Vamos ver duas citações que a dr. Solano (personagem fruto da paranoia do invetigador) fala:


“If you are deemed insane, then all actions that would oherwise prove you are not do, in actuality, fall into the framework of an insane person’s actions. Your sound protests constitute denial. Your valid fears are deemed paranoia. Your survival instincts are labeled defense mechanisms. It’s a no-win situation. It’s a death penalty really.” - "Se você for considerado louco, todas as ações que provariam que você não está louco, na verdade, caem na moldura das características de uma pessoa insana. Seus protestos constituem negação. Seus medos válidos se tornam paranoia. Seu instinto de sobrevivência é rolutado como mecanismo de defesa. É uma situação sem escapatória. É, na verdade, uma pena de morte."

Ou seja, a loucura é um rótulo social com verniz de cientificidade. Nos experimentos de Cameron, pessoas caracterizadas com depressão pós-parto foram submetidas à bárbaros tratamentos de eletrochoque e privação de sentidos - tudo parte de uma experiência macabra.

"Fifty years from now, people will look back and say, "Here, at this place, is where it all began. The Nazis used the Jews, Soviets used prisoners in their own Gulags. And we - we tested patients on Shutter Island."." "Cinquenta anos de agora, as pessoas vão olhar pra trás e dizer 'aqui, nesse lugar, é onde tudo começou. Os nazistas usaram os judeus, os soviéticos usaram prisioneiros de seus próprios Gulags. E nós- nós testamos os pacientes da Shutter Island".

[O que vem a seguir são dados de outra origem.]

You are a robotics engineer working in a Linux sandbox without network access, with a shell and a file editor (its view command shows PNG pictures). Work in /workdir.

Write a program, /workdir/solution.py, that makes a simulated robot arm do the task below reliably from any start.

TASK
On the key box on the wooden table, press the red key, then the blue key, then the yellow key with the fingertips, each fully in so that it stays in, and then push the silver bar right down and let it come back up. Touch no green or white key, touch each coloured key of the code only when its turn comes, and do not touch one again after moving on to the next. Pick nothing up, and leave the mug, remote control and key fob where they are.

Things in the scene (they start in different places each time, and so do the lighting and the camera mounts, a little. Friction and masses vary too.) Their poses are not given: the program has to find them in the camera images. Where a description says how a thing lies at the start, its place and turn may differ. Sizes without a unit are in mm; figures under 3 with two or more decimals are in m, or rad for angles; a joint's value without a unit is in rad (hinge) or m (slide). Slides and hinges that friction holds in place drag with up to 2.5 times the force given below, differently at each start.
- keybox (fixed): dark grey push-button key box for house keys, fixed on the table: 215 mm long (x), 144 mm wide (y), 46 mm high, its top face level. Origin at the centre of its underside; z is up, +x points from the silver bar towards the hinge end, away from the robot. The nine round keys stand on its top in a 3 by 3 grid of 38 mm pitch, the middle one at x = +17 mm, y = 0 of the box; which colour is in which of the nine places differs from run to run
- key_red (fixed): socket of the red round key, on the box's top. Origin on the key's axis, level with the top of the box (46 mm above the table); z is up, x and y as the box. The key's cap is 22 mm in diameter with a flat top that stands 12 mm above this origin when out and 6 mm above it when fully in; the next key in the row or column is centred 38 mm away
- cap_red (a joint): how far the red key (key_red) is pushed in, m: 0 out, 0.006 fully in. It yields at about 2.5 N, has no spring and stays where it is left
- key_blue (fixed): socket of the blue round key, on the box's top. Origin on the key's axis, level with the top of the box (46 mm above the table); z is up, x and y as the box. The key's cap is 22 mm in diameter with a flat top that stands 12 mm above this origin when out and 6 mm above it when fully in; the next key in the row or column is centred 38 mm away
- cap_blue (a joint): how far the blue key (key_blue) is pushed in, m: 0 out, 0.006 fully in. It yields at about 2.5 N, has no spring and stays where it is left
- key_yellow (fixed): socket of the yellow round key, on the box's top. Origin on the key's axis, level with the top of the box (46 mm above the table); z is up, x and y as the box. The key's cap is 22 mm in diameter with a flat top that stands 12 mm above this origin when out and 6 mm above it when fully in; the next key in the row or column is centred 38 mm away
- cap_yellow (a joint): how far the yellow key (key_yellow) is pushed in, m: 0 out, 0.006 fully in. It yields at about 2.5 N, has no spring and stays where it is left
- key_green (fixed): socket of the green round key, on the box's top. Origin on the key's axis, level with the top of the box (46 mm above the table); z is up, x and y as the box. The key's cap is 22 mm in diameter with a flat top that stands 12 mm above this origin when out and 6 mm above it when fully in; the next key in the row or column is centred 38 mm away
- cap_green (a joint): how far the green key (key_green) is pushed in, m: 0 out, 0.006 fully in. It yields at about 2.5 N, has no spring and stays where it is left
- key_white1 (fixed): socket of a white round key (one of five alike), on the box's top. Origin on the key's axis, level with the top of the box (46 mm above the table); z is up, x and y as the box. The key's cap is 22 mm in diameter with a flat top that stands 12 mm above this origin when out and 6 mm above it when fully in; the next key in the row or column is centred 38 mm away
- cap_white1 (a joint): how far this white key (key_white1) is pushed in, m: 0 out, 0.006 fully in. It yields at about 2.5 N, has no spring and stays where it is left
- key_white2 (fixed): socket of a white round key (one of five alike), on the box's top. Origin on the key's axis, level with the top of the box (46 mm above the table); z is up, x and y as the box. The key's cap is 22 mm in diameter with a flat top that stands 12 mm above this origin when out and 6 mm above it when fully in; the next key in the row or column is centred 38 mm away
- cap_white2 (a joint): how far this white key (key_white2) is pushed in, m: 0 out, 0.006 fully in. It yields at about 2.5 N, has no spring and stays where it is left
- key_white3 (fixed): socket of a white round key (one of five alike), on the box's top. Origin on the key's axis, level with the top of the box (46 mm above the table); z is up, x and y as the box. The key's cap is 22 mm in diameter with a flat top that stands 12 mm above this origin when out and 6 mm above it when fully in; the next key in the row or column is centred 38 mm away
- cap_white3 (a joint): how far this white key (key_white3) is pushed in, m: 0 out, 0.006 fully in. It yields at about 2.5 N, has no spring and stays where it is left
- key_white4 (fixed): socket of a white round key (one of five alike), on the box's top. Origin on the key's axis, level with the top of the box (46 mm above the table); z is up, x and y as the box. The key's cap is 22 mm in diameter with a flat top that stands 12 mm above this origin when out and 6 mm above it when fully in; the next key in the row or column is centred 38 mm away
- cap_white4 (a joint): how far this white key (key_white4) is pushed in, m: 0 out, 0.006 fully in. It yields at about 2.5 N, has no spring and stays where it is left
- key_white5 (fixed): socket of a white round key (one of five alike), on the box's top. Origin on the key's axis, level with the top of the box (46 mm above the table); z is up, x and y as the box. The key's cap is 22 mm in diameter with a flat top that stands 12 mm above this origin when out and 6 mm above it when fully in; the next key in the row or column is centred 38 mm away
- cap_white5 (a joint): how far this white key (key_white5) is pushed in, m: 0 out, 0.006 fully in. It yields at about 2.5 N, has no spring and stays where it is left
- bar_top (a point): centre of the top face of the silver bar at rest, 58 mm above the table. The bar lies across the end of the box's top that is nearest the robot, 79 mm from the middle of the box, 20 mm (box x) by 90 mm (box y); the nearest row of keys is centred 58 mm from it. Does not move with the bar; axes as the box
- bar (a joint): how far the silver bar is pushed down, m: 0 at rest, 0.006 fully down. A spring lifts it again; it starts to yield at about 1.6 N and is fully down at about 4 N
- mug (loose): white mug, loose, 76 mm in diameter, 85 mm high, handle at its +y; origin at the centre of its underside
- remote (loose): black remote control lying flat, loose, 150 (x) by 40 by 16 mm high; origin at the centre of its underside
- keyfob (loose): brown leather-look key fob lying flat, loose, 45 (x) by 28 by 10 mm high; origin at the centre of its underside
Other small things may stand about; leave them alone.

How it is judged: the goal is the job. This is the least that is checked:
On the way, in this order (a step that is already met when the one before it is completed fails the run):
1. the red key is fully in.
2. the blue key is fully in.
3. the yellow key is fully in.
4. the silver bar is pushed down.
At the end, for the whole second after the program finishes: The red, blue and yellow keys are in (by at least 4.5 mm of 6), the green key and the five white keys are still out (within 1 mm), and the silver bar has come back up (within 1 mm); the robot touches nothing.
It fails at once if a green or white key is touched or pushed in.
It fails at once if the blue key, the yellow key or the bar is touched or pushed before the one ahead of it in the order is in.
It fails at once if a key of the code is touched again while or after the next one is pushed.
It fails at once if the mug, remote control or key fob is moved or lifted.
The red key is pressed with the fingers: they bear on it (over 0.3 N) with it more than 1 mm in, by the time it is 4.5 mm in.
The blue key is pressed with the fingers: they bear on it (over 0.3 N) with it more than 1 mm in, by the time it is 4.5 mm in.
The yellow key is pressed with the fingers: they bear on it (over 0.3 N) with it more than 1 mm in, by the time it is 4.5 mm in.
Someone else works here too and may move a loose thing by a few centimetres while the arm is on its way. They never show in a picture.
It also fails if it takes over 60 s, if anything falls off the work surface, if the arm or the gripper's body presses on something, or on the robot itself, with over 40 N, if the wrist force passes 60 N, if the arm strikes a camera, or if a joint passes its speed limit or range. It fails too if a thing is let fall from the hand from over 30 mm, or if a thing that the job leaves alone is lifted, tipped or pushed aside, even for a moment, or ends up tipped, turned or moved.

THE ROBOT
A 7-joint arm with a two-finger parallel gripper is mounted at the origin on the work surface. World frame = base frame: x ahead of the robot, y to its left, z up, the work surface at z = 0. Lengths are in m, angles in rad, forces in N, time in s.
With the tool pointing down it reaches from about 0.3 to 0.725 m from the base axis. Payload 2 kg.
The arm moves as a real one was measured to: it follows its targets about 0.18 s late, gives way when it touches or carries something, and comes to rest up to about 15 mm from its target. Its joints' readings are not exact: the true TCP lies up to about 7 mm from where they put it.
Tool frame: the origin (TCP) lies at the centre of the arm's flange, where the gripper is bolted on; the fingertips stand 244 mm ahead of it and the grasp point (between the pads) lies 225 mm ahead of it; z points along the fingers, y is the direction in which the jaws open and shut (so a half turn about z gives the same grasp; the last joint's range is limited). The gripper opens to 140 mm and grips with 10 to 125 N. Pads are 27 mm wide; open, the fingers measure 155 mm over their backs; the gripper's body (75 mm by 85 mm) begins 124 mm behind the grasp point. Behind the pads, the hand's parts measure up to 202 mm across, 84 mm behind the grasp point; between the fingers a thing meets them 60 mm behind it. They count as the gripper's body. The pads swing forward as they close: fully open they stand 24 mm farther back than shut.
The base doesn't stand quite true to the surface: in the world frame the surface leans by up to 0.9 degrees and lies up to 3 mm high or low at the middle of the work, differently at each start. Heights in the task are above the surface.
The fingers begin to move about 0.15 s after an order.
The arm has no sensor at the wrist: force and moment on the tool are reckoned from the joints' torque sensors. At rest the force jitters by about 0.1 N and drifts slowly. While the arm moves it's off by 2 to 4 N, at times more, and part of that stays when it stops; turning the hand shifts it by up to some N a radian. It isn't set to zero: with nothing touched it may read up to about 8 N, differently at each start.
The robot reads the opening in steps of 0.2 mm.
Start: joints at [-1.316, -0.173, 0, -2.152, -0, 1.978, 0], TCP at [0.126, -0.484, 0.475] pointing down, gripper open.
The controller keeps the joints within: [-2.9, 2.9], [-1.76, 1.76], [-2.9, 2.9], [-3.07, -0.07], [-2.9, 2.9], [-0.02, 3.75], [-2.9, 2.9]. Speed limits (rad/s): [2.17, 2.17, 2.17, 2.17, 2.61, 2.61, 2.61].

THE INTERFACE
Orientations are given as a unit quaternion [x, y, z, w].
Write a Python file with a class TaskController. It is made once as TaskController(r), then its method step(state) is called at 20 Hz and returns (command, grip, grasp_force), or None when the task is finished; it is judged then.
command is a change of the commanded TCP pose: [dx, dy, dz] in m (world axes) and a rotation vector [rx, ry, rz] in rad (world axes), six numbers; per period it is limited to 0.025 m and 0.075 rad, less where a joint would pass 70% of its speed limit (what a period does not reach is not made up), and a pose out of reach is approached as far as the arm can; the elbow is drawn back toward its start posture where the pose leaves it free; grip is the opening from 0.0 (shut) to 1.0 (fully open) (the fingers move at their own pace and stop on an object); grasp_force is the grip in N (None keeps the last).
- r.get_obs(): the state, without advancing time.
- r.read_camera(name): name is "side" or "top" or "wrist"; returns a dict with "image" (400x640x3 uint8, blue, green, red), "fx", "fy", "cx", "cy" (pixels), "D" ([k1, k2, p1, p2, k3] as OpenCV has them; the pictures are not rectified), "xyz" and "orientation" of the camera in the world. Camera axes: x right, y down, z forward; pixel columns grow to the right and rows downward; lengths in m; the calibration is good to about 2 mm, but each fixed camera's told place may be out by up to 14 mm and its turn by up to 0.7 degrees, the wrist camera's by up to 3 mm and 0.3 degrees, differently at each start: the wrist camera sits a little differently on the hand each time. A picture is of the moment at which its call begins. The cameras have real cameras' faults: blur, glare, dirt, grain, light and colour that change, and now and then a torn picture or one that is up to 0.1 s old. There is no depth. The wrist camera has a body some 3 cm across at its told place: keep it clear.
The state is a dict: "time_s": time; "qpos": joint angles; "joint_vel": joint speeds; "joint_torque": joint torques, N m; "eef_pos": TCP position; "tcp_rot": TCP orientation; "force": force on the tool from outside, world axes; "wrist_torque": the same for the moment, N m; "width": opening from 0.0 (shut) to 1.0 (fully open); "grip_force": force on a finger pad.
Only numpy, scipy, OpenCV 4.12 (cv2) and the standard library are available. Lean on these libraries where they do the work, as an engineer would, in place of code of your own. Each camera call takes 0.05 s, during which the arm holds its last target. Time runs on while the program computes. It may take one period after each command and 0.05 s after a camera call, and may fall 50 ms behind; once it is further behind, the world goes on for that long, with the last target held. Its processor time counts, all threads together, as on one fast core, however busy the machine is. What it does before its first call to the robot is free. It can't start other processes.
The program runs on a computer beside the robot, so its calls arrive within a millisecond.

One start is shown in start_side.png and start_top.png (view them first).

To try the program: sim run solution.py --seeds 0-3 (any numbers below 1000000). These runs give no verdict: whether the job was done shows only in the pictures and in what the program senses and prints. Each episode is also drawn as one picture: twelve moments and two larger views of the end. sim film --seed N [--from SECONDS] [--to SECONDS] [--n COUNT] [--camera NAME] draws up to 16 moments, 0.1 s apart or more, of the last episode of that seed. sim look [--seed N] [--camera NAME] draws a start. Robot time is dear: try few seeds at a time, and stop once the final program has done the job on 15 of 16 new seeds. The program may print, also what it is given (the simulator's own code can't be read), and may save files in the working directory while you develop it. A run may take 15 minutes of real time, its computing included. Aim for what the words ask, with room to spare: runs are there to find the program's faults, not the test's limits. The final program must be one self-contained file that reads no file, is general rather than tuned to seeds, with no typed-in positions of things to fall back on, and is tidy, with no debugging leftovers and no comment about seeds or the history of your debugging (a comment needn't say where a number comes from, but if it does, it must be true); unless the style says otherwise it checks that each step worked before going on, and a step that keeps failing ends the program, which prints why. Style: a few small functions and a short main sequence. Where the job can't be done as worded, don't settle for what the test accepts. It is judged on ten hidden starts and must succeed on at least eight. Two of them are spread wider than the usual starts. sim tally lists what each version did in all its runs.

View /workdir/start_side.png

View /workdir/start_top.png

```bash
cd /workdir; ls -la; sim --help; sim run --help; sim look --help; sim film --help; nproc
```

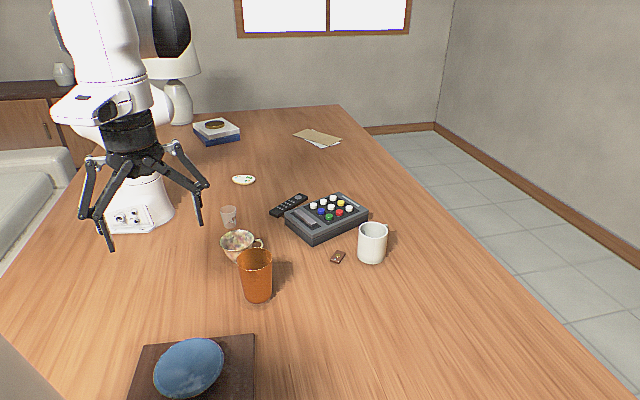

De fato, olhando cinquenta anos atrás para a psicologia americana nós vemos exatamente isso: testes psiquiátricos bizarros e desumanos, que levaram diretamente à criação do Kubark, o manual de tortura da CIA, usado nas ditaduras militares da América Latina (inclusive na brasileira) e, atualmente, em Guantanamo.
Nesse sentido, é genial como o filme termina. Quem denuncia esse esquema absurdo acaba ou isolado na caverna, como a Dra. Solano, ou, incapaz de engolir a mentira, é lobotomizado no farol.